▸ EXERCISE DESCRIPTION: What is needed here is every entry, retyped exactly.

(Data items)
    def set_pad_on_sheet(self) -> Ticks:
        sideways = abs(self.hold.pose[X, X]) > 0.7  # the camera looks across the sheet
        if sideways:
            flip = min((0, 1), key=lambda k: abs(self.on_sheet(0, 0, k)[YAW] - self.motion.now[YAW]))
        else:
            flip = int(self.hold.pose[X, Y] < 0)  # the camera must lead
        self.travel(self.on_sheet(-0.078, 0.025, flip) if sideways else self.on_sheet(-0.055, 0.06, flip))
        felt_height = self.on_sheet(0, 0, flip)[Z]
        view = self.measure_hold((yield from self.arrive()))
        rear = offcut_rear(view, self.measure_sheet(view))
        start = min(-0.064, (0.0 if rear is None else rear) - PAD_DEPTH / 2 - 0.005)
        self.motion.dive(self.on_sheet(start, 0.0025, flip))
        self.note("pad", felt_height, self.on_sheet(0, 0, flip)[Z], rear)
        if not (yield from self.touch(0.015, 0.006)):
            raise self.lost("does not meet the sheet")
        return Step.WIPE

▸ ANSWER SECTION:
    def set_pad_on_sheet(self) -> Ticks:
        sideways = abs(self.hold.pose[X, X]) > 0.7  # the camera looks across the sheet
        if sideways:
            flip = min((0, 1), key=lambda k: abs(self.on_sheet(0, 0, k)[YAW] - self.motion.now[YAW]))
        else:
            flip = int(self.hold.pose[X, Y] < 0)  # the camera must lead
        self.travel(self.on_sheet(-0.078, 0.025, flip) if sideways else self.on_sheet(-0.055, 0.06, flip))
        felt_height = self.on_sheet(0, 0, flip)[Z]
        view = self.measure_hold((yield from self.arrive()))
        rear = offcut_rear(view, self.measure_sheet(view))
        start = min(-0.064, (0.0 if rear is None else rear) - PAD_DEPTH / 2 - 0.005)
        self.motion.dive(self.on_sheet(start, 0.0025, flip))
        self.note("pad", felt_height, self.on_sheet(0, 0, flip)[Z], rear)
        if not (yield from self.touch(0.015, 0.006)):
            raise self.lost("does not meet the sheet")
        return Step.WIPE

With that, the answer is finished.